Time travel in movies and TV is rarely straightforward, and the impact of changing the past to affect the future has always been a staple of the sci-fi genre. The Terminator didn't shy away from creating one of cinema's greatest time travel paradoxes, and used it to make commentary on the inevitability of the future, something that the sequels would also explore. Kyle Reese being John Connor's father immediately created a paradox as John Connor could not have existed without Reese's going back in time to save Sarah, and Reese would have never gone back in time if it wasn't for Connor.

The Terminator franchise isn't known for its delicate handling of time travel paradoxes, yet the original paradox remained the heart of the series all throughout the sequels. John Connor obviously deduced that Reese was his father through stories his mother told him, but it doesn't explain how Reese could have been in the future if he died in 1984. Even though it wasn't pretty, the paradox set up the future of the series and established a theme that would often be repeated. The franchise's central idea was that nothing could prevent the future from happening because the future would always guarantee itself through the past.

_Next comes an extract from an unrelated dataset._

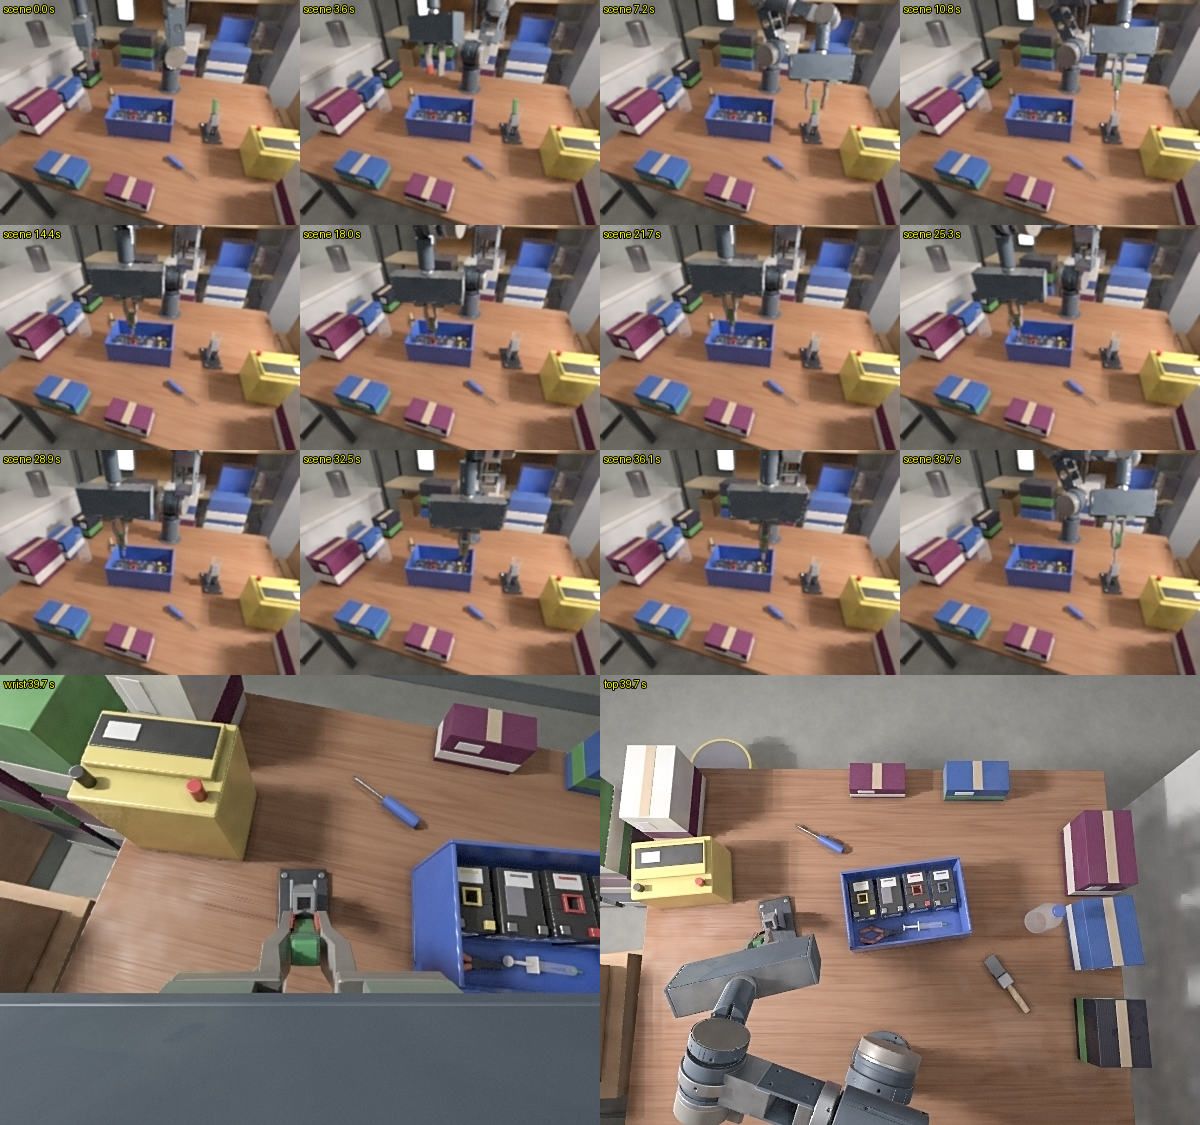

The Real Meaning Of The Terminator's Ending

Sarah Connor talks into a tape recorder in The Terminator

Though the time travel elements of The Terminator created silly plot holes that have never been resolved, its epilogue ending was a simple but brilliant statement about the movie as a whole. Even as the film made broad commentary about the rise of random violent crime in the 1980s, it didn't stray away from its bigger idea that Skynet's rise was inevitable and unchangeable. Kyle Reese being John Connor's father was a brilliant twist, but the ending also left the door open for sequels while simultaneously being strong enough to help The Terminator stand on its own if no sequels ever came.